New particle formation and growth in the marine atmosphere

Atmospheric aerosols are considered as an important factor influencing the evolution of the climate. Their effect can be either direct by absorbing or reflecting solar radiation or indirect by interacting with clouds, and represents the highest uncertainty among all climate forcing agents. The cause of this uncertainty lies in (1) the lack of basic understanding of atmospheric new particle formation (NPF) and growth mechanisms to climate-relevant sizes - cloud condensation nuclei (CCN; seeds upon which cloud droplets may form) - and thus (2) improper incorporation of these microphysical processes in climate models.
Therefore, the research proposed here is motivated by the need to identify the sources, transformations and sinks of newly formed particles that serve as CCN in the remote marine atmosphere – a region relatively little influenced by anthropogenic activities.
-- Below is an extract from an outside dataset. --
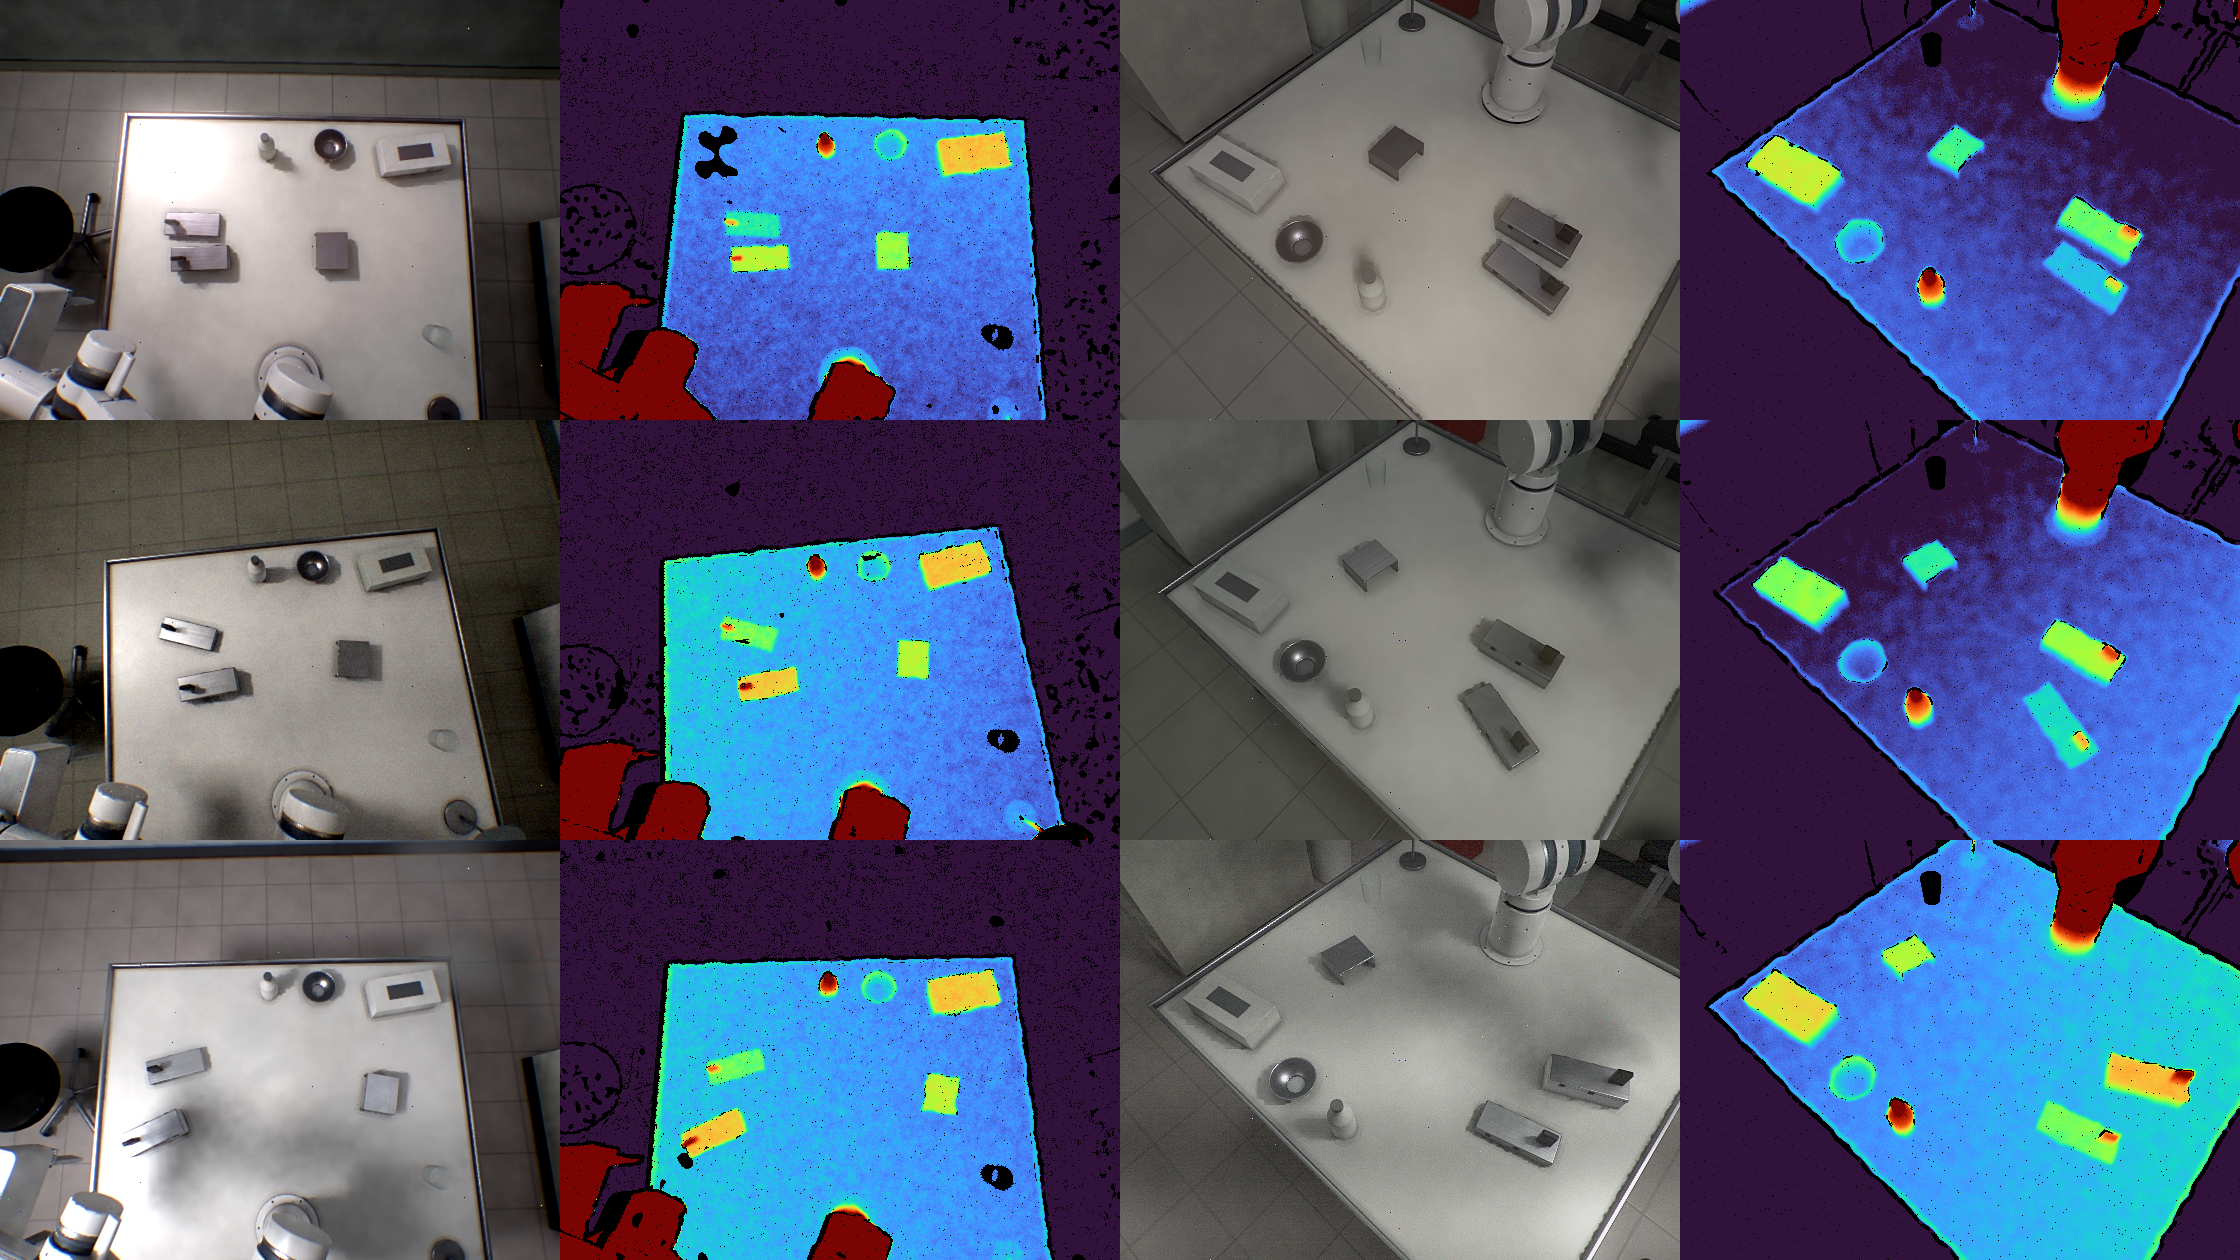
This study will be undertaken in the framework of the Atmospheric Tomography (ATom) airborne research experiment and involves at the National Oceanic and Atmospheric Administration (NOAA), Boulder, USA. The ATom flights will comprise repeated, global-scale measurements of atmospheric composition in the remote marine atmosphere. Based on these measurements the research will focus on aerosol modeling using tools such as (a) GISS-TOMAS, which is a combination of the TwO Moment Aerosol Sectional (TOMAS) aerosol microphysics model with the Goddard Institute for Space Studies General Circulation Model (GISS), and (b) Lagrangian trajectory model used to diagnose the influence of convective transport on in situ observations from aircraft. Input data for these model simulations will mostly be dry particle size distributions between ~ 4 to 1000 nm in diameter, spanning newly formed, CCN-active and larger particles collected during direct airborne measurement with Nucleation-Mode Aerosol Size Spectrometer (N-MASS) and optical particle counter - the Ultra-High Sensitivity Aerosol Size Spectrometer (UHSAS).
This research will improve knowledge of the processes of new particle formation and growth to CCNactive size and will help constrain global simulations in critical and grossly under‐sampled regions of the troposphere. Further, it is foreseen that this study will contribute to substantially strengthen the links and networking between the University of Vienna and leading US research institutes on atmospheric research.